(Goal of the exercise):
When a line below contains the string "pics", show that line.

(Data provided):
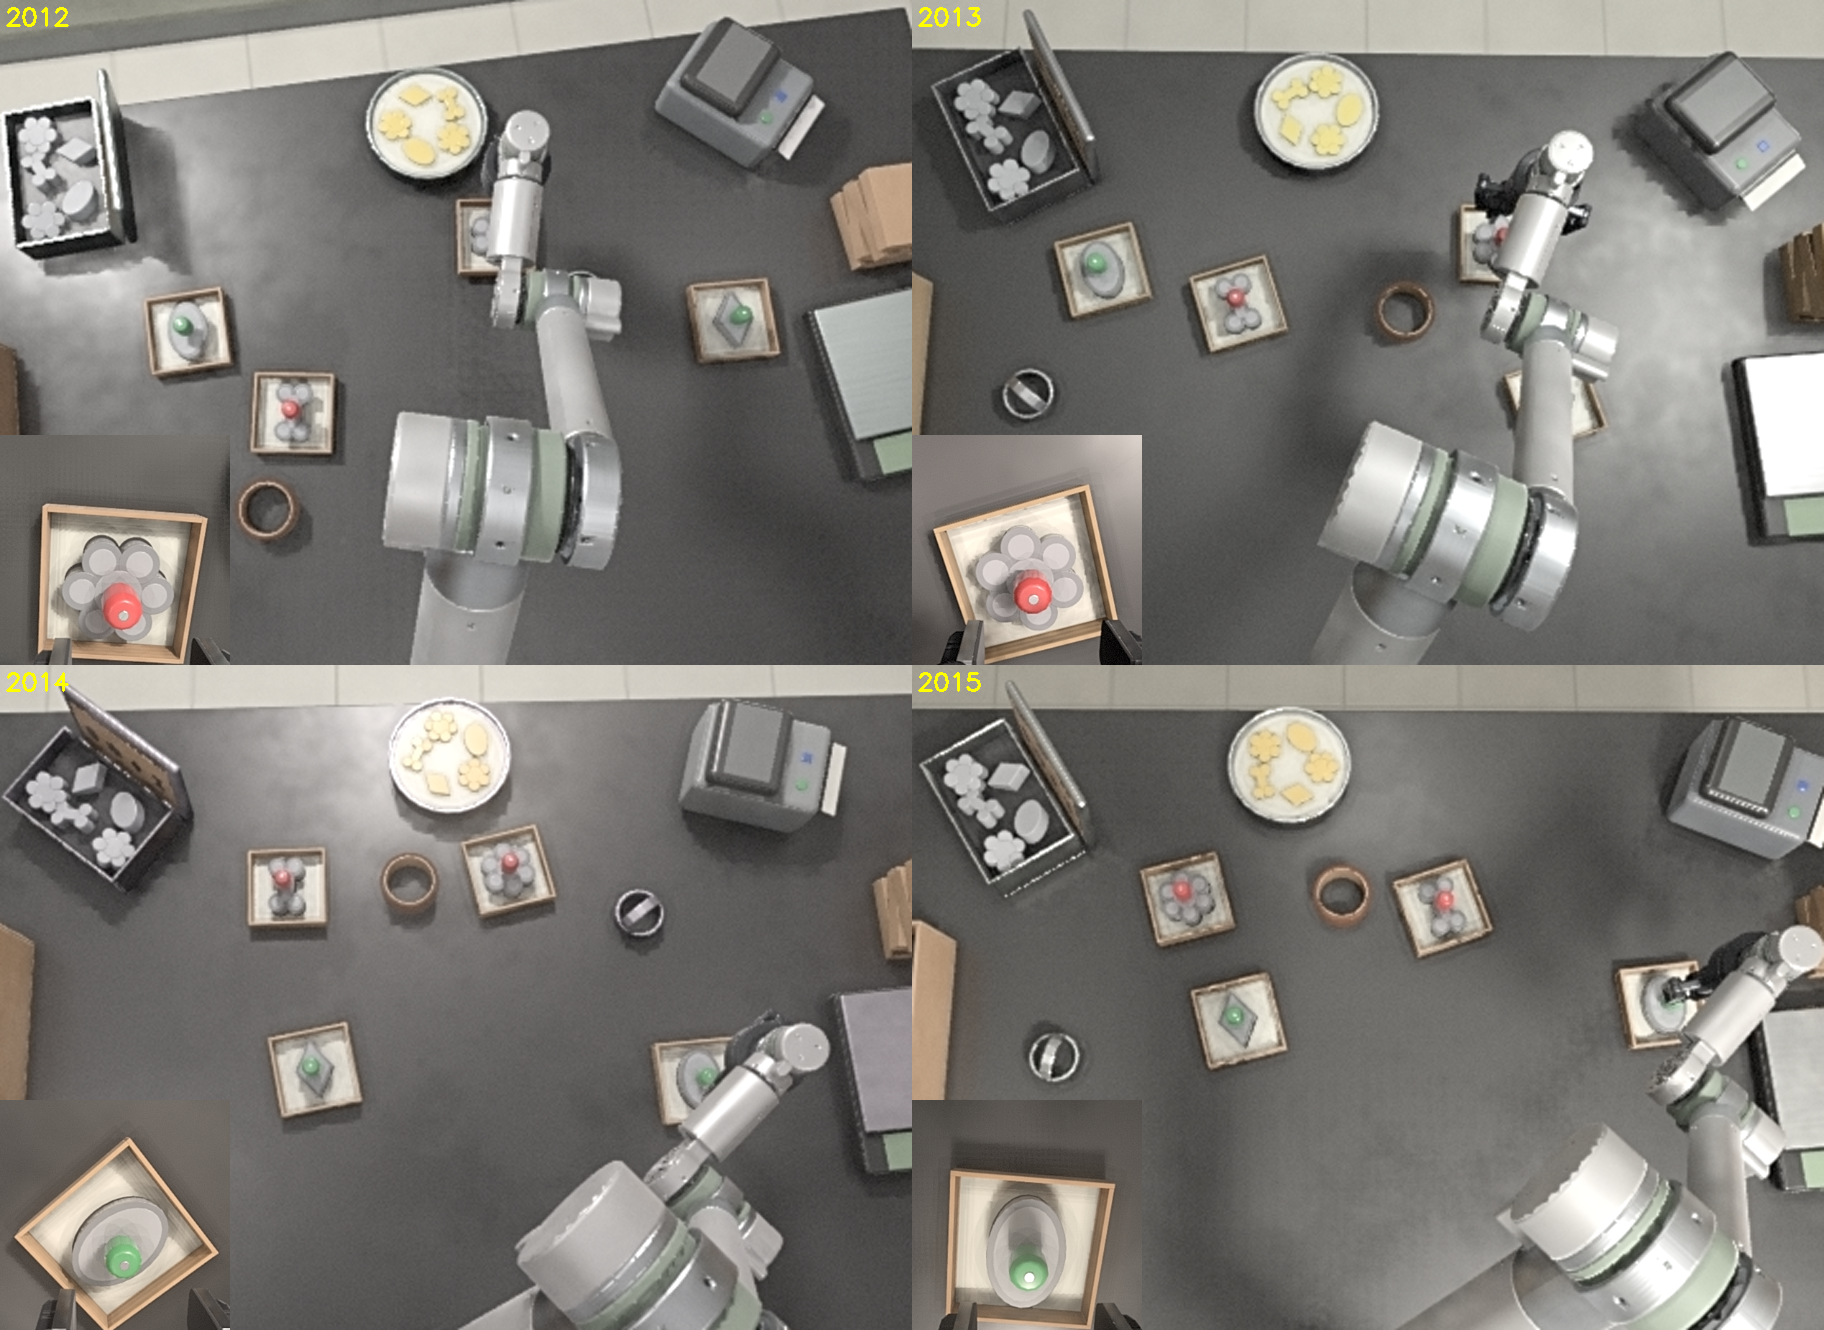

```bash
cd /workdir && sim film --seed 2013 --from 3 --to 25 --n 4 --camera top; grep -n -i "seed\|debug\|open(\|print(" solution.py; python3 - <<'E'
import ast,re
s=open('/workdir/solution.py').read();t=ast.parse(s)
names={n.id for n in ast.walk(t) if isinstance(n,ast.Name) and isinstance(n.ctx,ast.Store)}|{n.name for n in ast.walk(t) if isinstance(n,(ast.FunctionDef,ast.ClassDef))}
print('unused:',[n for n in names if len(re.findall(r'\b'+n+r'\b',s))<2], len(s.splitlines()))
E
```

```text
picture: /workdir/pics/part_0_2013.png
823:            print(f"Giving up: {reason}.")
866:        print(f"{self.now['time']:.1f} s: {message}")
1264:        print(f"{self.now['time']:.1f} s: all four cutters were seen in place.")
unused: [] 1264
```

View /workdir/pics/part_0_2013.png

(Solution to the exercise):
picture: /workdir/pics/part_0_2013.png
View /workdir/pics/part_0_2013.png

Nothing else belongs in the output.